On August 2, 2022, Taylor and pitcher Max Castillo were traded to the Kansas City Royals for Whit Merrifield. Taylor first played after the trade for the Surprise Saguaros in the Arizona Fall League, where he hit .152 with 9 stolen bases in 76 plate appearances. On November 10, the Royals selected Taylor's contract to the 40-man roster to protect him from the Rule 5 draft.

Taylor began the 2023 season with the Triple-A Omaha Storm Chasers. In 62 games to start the season for Omaha, he hit .304/.409/.463 with 6 home runs, 37 RBI, and 34 stolen bases. On June 16, 2023, Taylor was promoted to the major leagues for the first time. The next day, Taylor made his major league debut, going 1-for-3 with his first major league hit coming on a walk-off RBI single on a deep fly ball that Los Angeles Angels' center fielder Mike Trout did not attempt to catch. Taylor split the rest of 2023 between the majors and Triple-A: he was optioned down to Omaha three different times, with his final demotion coming on September 4. Taylor played in 31 games for the Royals, 11 times as a substitute, and batted .200 with no home runs and 8 stolen bases. After his initial call-up, he played in 27 more games for the Storm Chasers from July through September, batting .295 with 2 home runs and 9 stolen bases.

===Seattle Mariners===
On January 30, 2024, Taylor was traded to the Seattle Mariners for a player to be named later or cash considerations. Seattle sent minor league pitcher Natanael Garabitos to the Royals on March 16 to complete the trade. Taylor began 2024 with the Triple-A Tacoma Rainiers. After 4 games with the Rainiers, Taylor was recalled to the Mariners on April 5. He played in three games, going 2-for-5 and scoring twice before he was optioned back to Tacoma on April 8. He played the rest of the season with Tacoma, hitting .262 with 11 home runs. His 50 stolen bases led the Pacific Coast League, topping teammate Ryan Bliss, who finished second with 40 steals. The Rainiers broke the league record for most steals in a season.
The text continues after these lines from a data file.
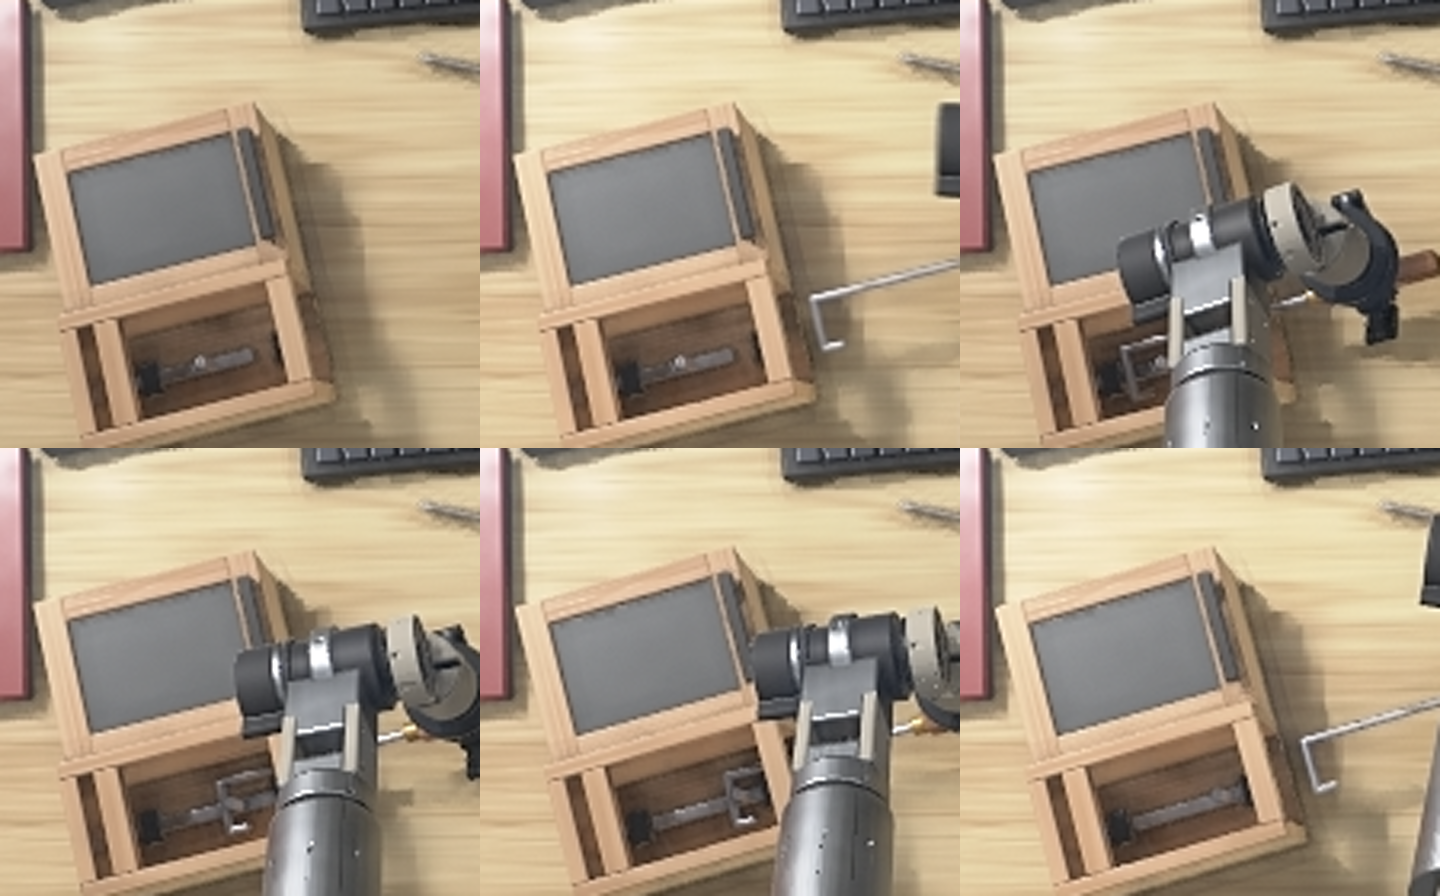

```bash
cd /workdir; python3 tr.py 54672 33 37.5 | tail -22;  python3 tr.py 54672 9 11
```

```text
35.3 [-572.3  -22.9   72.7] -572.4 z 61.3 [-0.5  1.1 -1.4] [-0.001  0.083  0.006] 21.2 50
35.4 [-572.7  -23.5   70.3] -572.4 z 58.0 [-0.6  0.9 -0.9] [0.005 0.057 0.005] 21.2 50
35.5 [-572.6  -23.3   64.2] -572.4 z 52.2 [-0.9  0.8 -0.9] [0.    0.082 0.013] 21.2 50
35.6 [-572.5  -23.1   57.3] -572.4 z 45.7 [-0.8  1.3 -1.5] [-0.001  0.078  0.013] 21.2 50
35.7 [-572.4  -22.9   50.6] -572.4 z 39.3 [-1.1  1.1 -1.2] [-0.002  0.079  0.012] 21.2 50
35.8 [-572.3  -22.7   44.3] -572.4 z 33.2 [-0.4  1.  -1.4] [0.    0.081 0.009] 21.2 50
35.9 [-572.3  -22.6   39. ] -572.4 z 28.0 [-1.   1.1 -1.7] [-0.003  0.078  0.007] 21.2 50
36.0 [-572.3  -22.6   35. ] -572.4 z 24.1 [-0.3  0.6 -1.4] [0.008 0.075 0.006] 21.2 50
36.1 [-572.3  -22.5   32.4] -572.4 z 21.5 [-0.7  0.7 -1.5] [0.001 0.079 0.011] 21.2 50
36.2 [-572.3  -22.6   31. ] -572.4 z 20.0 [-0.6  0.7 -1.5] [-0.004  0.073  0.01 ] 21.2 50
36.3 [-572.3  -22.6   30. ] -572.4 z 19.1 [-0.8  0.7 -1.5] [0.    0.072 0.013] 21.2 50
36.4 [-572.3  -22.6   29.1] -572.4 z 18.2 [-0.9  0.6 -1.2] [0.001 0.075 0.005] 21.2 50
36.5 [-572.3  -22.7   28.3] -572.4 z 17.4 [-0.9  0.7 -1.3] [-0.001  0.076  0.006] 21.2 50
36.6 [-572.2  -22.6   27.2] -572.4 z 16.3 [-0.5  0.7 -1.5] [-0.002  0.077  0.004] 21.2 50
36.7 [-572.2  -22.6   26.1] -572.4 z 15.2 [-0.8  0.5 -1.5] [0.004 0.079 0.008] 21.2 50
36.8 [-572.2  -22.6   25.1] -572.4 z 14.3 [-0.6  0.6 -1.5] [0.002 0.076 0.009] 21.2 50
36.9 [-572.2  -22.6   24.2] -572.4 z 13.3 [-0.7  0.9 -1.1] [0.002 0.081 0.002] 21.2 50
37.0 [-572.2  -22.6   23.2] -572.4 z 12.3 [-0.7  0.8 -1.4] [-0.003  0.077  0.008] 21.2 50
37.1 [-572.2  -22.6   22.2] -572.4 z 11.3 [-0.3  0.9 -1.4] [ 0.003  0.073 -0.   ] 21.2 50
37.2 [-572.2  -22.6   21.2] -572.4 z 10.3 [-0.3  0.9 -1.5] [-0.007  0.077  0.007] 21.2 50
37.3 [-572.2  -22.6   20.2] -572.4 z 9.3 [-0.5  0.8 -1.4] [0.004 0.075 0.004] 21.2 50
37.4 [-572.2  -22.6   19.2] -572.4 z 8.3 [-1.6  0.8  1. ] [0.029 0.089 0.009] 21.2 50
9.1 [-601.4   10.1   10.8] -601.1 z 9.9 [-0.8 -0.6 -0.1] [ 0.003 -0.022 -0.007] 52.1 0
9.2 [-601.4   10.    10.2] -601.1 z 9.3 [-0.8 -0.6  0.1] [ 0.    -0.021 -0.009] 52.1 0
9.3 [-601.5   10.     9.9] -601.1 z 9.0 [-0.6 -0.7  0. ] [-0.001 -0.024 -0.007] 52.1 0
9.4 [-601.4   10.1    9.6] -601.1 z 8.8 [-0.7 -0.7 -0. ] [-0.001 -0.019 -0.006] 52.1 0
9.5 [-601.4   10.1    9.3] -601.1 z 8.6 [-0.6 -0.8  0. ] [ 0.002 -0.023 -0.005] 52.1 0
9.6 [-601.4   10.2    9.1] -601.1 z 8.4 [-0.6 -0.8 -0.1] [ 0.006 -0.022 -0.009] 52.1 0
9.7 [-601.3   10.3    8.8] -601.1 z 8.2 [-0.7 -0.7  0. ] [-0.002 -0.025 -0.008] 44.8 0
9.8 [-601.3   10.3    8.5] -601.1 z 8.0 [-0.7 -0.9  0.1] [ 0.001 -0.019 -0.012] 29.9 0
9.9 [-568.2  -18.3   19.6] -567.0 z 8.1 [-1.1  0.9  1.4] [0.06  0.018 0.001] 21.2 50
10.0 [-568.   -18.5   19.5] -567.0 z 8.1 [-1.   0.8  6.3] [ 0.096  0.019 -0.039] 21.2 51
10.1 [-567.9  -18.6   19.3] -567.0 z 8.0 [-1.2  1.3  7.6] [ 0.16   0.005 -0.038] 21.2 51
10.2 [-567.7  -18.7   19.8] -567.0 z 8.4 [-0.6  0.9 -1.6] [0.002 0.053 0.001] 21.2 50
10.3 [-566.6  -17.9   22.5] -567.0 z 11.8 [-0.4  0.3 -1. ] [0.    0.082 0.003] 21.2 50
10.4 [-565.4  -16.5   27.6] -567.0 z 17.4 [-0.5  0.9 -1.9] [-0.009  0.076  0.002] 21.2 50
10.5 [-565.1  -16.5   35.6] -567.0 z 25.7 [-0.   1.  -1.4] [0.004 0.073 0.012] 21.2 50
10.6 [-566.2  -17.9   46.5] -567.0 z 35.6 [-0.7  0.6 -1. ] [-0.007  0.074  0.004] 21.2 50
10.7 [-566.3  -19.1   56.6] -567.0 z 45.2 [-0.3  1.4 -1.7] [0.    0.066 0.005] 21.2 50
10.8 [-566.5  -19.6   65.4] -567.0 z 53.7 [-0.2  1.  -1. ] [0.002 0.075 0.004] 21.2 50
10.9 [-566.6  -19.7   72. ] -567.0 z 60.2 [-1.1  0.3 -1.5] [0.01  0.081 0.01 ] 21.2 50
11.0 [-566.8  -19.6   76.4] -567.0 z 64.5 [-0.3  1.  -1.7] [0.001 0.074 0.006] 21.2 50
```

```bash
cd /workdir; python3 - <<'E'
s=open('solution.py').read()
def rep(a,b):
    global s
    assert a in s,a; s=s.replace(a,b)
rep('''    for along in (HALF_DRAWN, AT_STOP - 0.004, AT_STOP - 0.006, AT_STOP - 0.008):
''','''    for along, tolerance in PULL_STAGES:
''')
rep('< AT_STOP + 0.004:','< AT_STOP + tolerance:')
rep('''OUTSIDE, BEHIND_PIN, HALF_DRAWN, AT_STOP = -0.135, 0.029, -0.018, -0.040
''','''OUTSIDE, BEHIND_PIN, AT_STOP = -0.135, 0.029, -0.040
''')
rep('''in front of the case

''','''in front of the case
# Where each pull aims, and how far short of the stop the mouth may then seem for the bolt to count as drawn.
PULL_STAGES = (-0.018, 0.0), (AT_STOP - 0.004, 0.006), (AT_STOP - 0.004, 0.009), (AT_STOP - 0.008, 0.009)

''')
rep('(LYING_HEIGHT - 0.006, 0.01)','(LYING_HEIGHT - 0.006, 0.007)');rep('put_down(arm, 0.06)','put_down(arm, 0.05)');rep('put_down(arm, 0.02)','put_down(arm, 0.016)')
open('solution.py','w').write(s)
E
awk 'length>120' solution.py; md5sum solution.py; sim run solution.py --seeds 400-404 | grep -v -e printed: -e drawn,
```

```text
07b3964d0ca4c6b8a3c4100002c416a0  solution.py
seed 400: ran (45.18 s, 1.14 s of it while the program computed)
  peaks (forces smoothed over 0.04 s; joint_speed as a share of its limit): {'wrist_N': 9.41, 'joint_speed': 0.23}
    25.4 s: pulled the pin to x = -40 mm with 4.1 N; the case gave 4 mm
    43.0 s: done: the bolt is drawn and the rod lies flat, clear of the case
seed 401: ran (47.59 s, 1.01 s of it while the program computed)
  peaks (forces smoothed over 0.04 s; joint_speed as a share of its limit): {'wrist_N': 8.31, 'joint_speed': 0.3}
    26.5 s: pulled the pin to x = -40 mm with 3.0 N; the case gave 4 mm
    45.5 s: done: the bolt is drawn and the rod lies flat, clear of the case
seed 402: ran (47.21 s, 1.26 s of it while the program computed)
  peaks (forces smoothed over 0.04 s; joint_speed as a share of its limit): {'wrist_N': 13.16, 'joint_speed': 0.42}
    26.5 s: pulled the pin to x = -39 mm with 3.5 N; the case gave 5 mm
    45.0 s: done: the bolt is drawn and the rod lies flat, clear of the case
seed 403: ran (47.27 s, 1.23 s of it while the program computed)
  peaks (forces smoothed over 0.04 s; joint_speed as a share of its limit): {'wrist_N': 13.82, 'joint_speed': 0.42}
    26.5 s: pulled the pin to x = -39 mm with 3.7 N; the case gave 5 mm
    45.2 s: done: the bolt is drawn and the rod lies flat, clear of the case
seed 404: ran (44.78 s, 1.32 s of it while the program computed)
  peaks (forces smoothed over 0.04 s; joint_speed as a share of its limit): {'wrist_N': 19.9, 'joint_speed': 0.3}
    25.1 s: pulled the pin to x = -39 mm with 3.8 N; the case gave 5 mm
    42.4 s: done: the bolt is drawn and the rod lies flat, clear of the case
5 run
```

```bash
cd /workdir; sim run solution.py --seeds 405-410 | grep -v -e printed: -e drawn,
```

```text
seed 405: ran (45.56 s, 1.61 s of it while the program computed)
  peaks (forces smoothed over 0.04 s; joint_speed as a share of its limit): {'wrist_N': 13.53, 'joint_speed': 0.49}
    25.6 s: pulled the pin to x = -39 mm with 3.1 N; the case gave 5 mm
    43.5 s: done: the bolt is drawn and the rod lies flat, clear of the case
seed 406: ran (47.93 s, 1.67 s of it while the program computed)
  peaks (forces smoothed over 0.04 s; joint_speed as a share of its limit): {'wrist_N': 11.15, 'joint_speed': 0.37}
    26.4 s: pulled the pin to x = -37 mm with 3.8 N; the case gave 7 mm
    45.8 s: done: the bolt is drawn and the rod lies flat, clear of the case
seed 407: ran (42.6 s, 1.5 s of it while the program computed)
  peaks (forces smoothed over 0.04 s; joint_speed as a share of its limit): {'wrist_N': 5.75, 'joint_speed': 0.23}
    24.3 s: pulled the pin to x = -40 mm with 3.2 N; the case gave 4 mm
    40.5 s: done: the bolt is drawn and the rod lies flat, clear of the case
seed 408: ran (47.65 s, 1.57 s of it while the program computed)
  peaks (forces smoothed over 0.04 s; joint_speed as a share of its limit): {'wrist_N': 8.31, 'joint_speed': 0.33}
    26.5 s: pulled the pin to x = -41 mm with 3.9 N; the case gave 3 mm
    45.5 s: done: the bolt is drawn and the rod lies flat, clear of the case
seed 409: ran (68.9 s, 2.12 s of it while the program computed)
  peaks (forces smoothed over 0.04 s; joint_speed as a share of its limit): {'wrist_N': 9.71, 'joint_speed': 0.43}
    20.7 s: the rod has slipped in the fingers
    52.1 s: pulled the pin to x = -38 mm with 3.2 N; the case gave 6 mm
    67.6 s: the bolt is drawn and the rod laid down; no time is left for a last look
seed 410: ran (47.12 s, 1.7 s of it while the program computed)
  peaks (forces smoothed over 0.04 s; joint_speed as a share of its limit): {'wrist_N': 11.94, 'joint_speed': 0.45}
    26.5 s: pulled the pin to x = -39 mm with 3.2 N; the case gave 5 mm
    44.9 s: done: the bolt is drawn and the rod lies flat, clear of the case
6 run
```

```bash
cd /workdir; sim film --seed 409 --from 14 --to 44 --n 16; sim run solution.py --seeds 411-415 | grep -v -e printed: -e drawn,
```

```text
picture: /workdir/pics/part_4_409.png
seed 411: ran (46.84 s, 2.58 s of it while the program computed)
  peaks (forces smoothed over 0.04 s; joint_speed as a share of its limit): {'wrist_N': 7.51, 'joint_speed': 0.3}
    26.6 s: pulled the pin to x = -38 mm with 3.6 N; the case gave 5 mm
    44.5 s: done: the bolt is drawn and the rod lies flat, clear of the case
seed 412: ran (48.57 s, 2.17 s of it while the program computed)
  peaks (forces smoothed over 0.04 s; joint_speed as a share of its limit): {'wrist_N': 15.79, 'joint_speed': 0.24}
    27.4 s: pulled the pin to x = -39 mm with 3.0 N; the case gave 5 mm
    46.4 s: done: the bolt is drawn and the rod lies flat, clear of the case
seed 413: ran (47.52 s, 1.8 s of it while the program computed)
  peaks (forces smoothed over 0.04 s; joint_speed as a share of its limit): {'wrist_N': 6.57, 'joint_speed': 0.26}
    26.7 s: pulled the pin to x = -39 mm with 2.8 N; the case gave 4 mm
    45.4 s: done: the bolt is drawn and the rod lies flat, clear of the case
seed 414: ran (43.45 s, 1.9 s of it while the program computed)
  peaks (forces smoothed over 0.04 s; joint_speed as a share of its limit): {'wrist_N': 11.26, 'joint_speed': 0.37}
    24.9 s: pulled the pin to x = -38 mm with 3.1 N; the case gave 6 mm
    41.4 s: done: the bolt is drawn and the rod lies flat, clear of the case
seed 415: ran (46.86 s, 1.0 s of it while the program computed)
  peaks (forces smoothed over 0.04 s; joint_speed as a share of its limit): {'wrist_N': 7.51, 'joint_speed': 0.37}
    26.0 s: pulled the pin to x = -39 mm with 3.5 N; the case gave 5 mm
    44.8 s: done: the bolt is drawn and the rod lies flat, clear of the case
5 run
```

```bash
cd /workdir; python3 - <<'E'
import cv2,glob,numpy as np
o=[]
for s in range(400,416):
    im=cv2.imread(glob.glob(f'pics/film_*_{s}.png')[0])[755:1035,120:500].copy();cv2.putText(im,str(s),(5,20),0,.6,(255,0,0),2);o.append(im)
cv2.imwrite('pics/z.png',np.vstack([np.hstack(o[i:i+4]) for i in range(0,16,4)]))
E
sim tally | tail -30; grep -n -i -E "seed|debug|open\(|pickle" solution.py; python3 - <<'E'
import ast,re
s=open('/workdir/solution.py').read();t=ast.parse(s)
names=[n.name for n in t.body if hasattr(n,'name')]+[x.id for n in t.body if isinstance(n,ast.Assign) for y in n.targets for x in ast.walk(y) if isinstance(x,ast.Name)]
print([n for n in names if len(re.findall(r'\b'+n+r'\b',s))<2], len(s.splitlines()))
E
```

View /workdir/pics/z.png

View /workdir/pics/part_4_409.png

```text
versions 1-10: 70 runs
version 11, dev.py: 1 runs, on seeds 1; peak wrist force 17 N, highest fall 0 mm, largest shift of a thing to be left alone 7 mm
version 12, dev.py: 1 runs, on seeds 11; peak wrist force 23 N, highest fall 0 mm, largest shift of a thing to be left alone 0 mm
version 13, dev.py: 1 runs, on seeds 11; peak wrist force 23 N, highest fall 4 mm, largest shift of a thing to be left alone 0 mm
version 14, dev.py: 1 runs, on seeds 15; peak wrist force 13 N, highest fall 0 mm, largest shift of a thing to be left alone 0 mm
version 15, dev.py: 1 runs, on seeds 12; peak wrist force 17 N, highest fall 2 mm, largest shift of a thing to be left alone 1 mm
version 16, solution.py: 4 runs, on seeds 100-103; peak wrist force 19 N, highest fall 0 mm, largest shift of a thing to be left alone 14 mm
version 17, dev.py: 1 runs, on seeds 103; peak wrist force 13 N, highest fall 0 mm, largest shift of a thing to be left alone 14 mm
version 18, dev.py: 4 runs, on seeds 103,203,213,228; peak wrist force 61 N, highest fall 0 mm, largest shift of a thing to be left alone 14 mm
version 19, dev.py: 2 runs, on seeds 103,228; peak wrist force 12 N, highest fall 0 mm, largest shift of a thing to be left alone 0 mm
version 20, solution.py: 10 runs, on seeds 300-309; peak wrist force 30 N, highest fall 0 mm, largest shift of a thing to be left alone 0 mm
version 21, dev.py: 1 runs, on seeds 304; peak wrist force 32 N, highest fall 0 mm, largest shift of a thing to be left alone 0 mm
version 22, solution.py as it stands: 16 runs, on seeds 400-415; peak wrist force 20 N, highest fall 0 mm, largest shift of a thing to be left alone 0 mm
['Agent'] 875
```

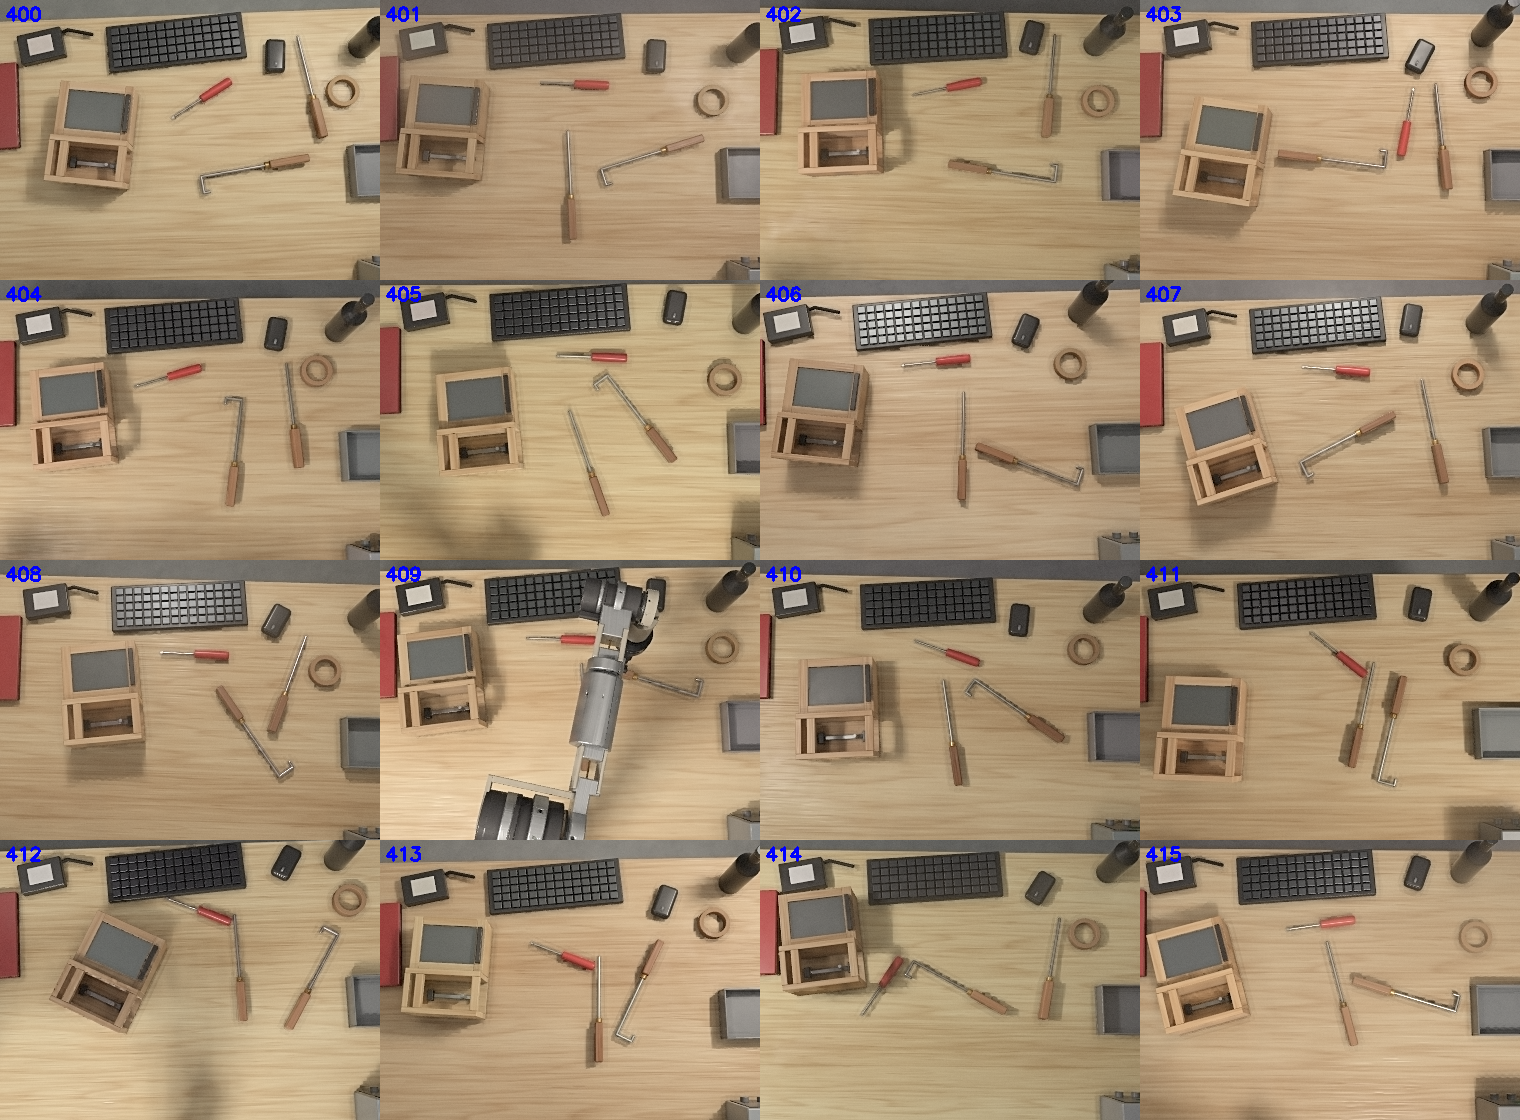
Taylor was designated for assignment by Seattle on January 15, 2025. He cleared waivers and was sent outright to Tacoma on January 21. In 24 games for Tacoma, Taylor batted .321 with five home runs, 14 RBI, and six stolen bases. On April 29, the Mariners selected Taylor's contract, adding him to their active roster as Dylan Moore went on the injured list. He batted 1-for-8 with one run in four games before the Mariners optioned him back to Tacoma on May 6 as Moore returned to the active roster.

On January 15, 2026, the Mariners designated Taylor for assignment following the acquisition of Yosver Zulueta. He cleared waivers and elected to become a free agent on January 23.

===San Diego Padres===
On January 24, 2026, Taylor signed a minor league contract with the San Diego Padres. He began the regular season with the Triple-A El Paso Chihuahuas, batting .319/.406/.500 with seven home runs, 25 RBI, and nine stolen bases. On June 3, the Padres selected Taylor's contract, adding him to their active roster. Taylor hit his first MLB home run in a game against the Baltimore Orioles on June 13.

== Personal life ==
Taylor and his wife had their first child in 2024.

Growing up, Taylor was a fan of Chone Figgins and José Reyes. In 2022 with Buffalo, he credited Mallex Smith as a mentor.

Taylor's favorite video game is Call of Duty.